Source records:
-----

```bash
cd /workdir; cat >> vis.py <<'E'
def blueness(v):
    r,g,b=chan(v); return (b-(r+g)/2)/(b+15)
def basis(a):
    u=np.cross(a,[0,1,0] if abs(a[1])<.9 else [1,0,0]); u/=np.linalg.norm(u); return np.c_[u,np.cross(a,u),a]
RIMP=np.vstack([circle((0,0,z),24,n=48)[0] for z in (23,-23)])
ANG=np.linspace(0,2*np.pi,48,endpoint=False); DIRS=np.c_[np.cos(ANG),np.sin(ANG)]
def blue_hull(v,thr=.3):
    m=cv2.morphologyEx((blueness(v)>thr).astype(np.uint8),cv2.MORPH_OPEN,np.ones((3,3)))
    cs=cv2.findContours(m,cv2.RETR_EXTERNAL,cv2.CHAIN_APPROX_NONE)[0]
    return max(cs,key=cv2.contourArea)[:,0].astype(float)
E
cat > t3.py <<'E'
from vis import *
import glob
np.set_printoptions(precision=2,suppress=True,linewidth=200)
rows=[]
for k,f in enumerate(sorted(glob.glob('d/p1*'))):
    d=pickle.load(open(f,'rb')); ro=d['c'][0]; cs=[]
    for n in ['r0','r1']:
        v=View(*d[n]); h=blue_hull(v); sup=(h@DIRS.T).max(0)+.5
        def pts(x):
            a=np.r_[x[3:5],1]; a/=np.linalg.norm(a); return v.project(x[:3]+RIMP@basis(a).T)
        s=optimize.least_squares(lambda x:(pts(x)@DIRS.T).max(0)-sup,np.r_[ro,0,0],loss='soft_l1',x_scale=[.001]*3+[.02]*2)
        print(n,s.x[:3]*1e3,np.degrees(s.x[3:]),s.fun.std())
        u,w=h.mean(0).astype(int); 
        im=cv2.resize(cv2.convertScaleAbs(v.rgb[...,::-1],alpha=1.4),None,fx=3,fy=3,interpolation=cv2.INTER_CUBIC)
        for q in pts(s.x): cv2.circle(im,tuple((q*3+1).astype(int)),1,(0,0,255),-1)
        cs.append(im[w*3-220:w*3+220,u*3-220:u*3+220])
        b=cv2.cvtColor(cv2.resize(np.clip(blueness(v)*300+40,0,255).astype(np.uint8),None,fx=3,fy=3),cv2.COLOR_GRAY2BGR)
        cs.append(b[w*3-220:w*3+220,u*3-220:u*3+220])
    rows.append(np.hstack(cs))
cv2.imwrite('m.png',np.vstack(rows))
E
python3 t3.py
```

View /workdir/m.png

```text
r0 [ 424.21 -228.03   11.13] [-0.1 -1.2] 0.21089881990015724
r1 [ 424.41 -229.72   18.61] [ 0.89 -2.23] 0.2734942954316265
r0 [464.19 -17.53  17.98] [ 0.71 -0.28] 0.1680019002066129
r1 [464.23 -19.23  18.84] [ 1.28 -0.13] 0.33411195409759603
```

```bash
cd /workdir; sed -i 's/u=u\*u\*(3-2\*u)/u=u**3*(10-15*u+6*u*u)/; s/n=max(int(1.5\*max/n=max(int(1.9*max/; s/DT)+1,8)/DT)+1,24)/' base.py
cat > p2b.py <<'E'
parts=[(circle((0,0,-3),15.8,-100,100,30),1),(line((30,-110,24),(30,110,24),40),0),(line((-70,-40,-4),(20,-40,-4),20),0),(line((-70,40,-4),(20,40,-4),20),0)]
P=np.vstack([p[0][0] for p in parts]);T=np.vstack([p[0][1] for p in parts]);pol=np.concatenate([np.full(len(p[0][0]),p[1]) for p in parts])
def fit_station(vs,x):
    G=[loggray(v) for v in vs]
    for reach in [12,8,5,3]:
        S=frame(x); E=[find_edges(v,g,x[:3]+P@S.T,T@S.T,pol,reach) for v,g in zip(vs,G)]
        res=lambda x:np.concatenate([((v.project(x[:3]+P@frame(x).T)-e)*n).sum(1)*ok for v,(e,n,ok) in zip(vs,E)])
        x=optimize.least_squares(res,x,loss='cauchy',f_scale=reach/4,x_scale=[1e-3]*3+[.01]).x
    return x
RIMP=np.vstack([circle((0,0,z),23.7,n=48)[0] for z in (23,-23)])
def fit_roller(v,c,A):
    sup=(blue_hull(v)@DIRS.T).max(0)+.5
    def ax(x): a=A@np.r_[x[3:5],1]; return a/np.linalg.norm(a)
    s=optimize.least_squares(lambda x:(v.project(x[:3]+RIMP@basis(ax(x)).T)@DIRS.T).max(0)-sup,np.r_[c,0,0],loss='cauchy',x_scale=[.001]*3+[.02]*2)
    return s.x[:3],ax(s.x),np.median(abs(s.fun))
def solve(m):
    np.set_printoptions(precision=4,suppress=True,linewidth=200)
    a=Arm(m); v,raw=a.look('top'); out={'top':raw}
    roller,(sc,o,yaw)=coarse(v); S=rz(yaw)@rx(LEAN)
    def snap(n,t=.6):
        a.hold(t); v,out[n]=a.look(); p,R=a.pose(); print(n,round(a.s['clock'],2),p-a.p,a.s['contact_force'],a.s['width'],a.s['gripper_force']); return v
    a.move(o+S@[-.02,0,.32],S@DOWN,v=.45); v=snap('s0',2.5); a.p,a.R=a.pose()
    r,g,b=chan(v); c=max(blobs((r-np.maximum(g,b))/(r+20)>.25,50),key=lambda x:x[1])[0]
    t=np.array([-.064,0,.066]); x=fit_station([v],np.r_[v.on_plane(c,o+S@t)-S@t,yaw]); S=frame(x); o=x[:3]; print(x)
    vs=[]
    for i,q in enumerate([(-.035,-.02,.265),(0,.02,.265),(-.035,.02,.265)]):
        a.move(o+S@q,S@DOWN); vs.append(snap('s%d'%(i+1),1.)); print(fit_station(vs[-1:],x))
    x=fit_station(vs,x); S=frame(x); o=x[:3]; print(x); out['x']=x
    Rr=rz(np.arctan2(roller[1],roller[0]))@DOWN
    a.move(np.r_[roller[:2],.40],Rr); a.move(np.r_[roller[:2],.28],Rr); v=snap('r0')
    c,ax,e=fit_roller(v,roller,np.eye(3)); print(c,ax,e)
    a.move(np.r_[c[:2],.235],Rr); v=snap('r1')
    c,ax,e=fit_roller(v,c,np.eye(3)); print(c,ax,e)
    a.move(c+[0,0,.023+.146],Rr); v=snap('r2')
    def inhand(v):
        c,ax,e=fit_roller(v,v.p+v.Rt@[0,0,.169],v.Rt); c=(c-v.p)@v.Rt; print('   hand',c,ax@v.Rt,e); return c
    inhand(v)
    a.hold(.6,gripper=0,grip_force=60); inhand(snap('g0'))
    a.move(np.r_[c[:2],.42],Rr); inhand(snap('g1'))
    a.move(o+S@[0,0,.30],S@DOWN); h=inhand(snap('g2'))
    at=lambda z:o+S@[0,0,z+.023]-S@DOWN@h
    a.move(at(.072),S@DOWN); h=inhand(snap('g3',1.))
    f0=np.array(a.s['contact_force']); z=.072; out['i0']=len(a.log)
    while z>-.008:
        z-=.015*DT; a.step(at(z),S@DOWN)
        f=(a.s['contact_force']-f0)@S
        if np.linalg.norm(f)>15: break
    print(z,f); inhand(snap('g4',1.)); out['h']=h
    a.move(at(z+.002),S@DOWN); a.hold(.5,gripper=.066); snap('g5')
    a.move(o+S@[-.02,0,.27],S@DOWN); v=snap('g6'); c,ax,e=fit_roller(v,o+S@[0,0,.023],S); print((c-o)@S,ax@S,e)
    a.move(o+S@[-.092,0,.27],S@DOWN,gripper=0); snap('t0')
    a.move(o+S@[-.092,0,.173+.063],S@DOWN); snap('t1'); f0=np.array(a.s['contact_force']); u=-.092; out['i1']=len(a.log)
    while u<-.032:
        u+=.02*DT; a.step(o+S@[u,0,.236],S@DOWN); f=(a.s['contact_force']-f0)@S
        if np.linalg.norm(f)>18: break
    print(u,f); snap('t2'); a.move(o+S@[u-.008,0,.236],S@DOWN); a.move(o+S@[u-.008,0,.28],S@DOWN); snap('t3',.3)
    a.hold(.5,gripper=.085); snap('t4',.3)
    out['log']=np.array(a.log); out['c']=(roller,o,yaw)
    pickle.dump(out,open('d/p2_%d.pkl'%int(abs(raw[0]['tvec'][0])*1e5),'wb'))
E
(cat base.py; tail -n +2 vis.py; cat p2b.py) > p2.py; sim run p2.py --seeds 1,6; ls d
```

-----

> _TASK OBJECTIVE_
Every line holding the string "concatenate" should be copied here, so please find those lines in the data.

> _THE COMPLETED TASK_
P=np.vstack([p[0][0] for p in parts]);T=np.vstack([p[0][1] for p in parts]);pol=np.concatenate([np.full(len(p[0][0]),p[1]) for p in parts])
        res=lambda x:np.concatenate([((v.project(x[:3]+P@frame(x).T)-e)*n).sum(1)*ok for v,(e,n,ok) in zip(vs,E)])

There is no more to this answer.